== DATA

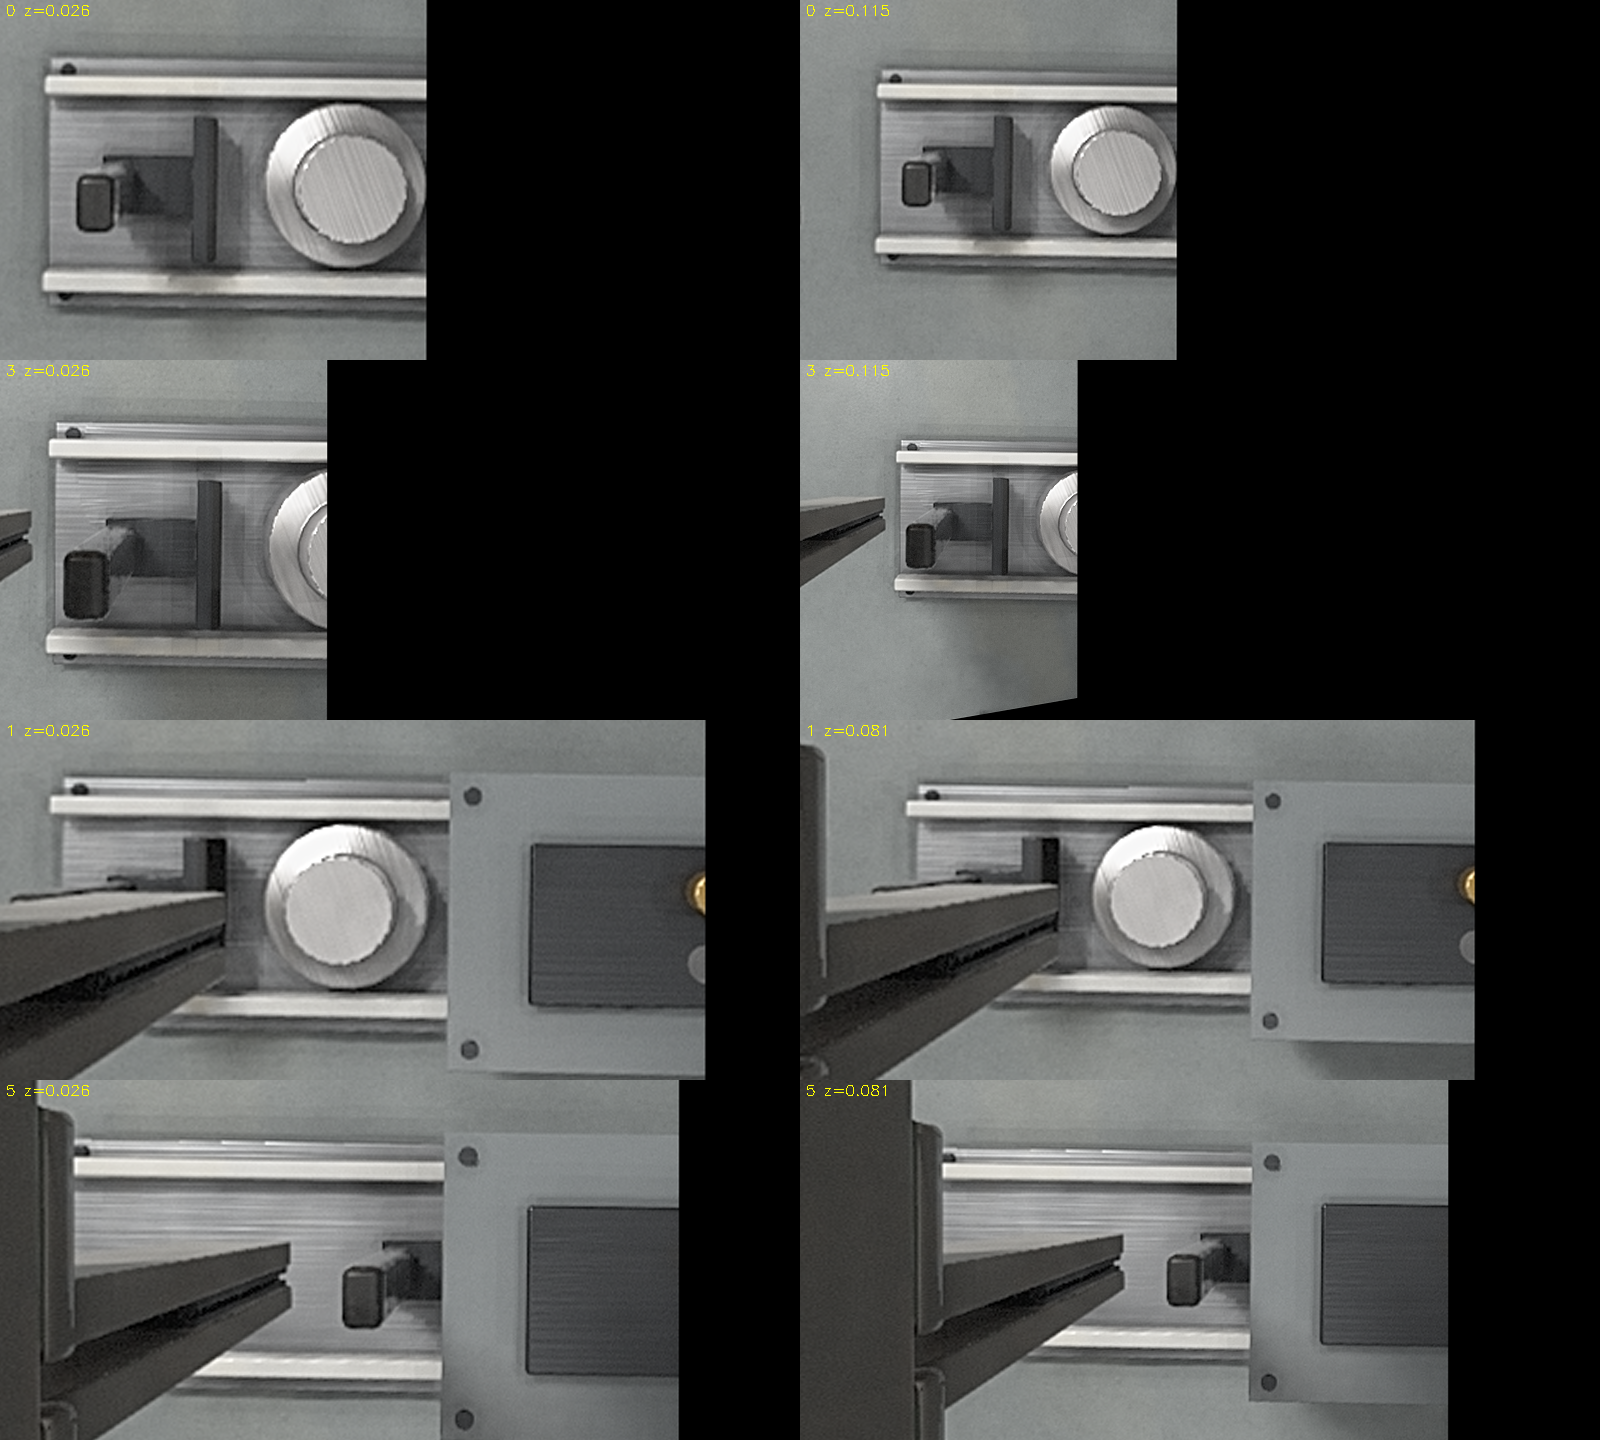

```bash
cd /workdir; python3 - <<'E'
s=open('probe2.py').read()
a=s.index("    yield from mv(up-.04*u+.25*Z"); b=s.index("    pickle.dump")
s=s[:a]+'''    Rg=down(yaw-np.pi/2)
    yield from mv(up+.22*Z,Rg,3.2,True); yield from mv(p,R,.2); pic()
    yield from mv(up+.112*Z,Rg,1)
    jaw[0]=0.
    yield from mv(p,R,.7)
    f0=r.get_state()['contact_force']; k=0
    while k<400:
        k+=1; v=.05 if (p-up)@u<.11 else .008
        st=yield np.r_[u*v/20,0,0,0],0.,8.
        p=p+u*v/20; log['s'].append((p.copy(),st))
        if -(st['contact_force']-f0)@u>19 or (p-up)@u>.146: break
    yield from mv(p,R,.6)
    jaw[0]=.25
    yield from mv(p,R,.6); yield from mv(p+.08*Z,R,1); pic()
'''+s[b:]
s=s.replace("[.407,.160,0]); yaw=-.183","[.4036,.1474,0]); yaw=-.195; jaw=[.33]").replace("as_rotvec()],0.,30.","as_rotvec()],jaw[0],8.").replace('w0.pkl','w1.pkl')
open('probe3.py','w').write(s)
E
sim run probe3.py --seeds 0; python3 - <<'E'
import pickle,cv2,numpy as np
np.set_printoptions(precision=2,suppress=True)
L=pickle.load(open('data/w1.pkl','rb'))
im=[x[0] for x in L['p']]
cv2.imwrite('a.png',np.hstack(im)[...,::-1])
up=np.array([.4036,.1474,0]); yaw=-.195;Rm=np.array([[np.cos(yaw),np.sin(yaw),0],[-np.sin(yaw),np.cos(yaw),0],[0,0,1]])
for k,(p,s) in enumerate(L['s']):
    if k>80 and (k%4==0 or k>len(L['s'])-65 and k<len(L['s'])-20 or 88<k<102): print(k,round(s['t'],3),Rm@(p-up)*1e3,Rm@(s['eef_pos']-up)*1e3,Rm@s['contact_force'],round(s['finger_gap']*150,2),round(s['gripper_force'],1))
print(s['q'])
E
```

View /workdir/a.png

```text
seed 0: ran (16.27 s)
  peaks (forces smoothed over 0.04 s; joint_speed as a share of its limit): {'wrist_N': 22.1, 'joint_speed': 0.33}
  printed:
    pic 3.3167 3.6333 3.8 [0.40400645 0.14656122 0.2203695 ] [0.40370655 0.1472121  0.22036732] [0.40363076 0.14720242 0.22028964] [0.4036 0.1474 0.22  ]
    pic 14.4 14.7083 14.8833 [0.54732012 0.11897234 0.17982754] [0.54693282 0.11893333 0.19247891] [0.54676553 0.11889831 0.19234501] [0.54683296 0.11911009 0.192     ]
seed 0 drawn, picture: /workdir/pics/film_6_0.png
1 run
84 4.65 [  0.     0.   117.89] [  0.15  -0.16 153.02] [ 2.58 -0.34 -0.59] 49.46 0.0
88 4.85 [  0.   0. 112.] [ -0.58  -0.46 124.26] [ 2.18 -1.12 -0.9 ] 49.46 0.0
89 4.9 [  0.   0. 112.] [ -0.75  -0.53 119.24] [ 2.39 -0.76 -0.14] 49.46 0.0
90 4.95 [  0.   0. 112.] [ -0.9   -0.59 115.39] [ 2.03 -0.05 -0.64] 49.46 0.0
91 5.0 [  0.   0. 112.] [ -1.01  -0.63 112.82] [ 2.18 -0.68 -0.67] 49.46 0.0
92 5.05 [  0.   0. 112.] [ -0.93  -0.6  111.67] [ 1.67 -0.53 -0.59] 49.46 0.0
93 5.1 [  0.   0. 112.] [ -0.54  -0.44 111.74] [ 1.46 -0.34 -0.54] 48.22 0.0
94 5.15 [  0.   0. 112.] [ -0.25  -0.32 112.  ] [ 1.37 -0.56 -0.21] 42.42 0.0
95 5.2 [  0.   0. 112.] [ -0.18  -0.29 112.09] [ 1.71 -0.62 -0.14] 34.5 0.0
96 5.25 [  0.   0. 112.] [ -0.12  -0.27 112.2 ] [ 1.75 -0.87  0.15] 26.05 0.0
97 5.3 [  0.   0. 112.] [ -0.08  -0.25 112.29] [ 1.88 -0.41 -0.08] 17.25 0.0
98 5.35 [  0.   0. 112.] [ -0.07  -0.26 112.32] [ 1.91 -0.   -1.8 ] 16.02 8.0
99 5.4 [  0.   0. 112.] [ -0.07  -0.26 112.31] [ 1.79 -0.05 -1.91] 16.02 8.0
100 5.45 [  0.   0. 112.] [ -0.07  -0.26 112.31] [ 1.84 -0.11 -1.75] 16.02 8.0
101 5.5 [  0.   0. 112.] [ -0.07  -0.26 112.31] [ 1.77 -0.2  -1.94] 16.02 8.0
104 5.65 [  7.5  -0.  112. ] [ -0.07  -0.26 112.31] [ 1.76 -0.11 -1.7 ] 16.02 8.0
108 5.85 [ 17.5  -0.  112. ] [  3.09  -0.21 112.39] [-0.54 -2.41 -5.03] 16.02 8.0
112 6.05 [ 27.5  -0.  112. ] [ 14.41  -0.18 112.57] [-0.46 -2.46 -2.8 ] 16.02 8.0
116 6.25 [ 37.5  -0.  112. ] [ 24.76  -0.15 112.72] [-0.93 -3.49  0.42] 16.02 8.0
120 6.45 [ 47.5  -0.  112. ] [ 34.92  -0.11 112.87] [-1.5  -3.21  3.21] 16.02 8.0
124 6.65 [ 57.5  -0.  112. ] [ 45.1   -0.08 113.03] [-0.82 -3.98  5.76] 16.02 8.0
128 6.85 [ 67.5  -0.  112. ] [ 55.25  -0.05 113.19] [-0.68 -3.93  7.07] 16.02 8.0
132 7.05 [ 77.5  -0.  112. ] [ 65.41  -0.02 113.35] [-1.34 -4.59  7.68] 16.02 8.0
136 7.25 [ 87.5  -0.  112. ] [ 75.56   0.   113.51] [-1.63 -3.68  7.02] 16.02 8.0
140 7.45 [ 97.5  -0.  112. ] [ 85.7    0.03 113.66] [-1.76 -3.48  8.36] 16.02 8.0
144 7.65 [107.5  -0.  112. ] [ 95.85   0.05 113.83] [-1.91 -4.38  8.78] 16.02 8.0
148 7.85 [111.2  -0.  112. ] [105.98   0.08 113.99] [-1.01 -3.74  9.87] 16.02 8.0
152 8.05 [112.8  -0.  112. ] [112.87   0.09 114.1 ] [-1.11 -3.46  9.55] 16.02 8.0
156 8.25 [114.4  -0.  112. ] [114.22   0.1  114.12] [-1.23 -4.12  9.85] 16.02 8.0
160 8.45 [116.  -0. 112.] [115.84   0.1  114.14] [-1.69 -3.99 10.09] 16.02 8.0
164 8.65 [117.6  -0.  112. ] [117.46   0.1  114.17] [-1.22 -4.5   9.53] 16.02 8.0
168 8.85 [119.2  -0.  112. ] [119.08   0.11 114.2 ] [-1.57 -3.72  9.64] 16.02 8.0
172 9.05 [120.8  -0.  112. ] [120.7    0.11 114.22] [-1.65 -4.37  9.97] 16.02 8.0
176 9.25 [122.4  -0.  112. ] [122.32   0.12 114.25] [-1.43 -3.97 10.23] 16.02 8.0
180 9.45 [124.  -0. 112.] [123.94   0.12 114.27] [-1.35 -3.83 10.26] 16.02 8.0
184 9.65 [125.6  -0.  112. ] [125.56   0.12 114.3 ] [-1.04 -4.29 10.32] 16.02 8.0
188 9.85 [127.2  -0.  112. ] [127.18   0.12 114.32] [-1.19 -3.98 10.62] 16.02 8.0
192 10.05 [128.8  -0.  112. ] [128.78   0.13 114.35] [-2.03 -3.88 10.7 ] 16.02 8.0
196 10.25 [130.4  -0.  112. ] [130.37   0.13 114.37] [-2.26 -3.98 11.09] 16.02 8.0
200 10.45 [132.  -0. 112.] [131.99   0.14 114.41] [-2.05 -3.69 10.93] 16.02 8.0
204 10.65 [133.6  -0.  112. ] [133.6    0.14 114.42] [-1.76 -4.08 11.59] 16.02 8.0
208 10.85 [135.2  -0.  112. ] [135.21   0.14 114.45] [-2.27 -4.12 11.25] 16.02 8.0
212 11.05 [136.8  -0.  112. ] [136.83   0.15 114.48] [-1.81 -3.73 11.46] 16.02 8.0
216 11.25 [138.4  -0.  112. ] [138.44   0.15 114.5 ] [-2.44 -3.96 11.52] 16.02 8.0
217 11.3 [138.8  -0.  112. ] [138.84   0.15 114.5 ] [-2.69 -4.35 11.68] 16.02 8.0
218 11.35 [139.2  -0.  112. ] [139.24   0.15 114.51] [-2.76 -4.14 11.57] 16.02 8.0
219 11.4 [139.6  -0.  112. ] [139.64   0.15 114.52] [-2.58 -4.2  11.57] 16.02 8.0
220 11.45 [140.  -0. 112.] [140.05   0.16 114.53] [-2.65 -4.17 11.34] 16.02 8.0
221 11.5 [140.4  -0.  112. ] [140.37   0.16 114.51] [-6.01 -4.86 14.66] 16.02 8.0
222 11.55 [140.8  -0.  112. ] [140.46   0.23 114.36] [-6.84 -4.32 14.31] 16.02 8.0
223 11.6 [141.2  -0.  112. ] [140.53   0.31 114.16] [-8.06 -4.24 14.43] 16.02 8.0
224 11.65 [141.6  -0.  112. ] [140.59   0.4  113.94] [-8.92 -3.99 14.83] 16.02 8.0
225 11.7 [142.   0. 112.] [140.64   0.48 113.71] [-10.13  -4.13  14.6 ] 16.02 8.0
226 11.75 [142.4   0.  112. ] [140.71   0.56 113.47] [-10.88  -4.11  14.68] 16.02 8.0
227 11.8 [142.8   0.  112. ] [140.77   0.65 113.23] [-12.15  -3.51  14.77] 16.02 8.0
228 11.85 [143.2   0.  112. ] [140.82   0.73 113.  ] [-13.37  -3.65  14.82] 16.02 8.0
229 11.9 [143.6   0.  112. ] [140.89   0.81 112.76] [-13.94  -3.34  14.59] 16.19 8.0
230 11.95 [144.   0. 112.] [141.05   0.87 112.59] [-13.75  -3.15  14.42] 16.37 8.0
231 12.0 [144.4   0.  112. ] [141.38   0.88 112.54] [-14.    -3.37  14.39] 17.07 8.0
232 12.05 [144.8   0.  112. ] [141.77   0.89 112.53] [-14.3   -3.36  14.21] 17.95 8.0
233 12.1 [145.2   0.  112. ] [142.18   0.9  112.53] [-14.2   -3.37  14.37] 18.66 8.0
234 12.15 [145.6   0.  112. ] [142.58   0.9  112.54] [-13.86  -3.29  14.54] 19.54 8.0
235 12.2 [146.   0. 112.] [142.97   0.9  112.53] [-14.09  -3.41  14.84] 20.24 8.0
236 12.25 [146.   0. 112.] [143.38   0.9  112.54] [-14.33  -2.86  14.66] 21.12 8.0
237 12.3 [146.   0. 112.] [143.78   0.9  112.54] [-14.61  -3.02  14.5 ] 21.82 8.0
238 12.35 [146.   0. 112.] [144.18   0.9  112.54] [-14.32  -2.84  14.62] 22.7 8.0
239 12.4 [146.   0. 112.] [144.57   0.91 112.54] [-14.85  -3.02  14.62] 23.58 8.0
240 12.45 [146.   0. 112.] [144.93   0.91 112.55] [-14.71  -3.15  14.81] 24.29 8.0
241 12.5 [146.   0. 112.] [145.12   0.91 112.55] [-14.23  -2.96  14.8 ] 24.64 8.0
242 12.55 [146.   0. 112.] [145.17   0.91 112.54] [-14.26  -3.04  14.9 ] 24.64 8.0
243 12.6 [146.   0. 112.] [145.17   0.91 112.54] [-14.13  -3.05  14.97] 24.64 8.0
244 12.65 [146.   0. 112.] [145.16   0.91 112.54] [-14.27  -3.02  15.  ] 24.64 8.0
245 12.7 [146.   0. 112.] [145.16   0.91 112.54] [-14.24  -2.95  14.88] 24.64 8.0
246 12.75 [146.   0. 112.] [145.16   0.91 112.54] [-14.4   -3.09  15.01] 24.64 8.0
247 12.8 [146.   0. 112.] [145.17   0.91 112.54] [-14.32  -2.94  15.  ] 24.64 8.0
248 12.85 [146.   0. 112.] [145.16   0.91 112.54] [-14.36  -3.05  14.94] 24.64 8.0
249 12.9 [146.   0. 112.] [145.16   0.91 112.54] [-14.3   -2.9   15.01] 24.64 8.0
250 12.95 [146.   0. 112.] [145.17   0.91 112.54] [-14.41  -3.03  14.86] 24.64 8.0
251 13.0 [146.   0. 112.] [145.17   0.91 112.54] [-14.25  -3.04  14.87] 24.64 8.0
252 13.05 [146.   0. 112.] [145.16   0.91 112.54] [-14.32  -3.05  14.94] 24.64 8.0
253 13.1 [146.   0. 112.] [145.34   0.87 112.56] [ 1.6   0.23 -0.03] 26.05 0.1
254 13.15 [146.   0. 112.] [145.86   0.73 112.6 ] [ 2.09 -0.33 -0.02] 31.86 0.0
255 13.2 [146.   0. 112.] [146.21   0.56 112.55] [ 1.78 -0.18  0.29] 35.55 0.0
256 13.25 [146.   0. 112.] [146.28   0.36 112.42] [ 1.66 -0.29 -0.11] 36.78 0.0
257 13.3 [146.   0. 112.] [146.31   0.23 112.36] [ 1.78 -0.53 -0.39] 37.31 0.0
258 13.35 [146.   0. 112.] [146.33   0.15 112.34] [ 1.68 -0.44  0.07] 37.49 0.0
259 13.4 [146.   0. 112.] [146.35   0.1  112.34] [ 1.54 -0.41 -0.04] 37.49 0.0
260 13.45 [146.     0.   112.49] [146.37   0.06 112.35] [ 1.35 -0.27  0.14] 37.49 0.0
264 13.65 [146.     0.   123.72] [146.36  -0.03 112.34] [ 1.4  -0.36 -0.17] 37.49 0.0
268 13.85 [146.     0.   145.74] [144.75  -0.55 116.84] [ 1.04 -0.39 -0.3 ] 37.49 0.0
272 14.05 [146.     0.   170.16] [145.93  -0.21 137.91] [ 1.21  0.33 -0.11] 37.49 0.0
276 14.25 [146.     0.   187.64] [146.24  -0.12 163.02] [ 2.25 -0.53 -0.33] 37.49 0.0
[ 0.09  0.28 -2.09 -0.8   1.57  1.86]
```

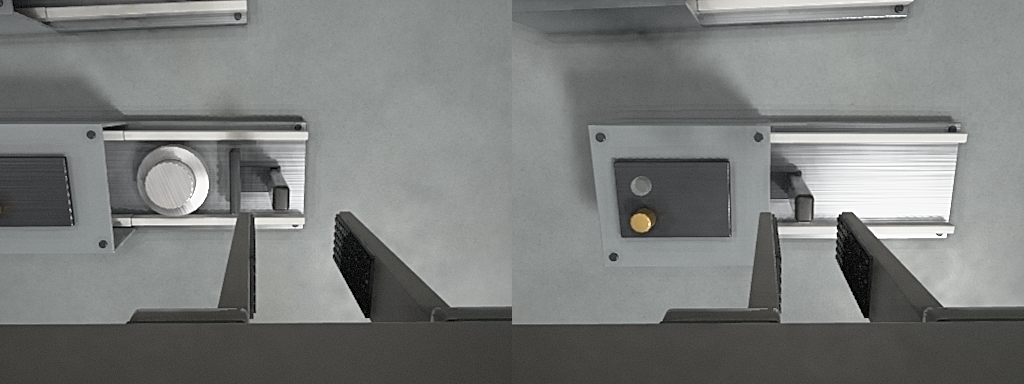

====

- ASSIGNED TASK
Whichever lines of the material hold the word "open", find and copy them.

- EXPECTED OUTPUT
s=open('probe2.py').read()
open('probe3.py','w').write(s)
L=pickle.load(open('data/w1.pkl','rb'))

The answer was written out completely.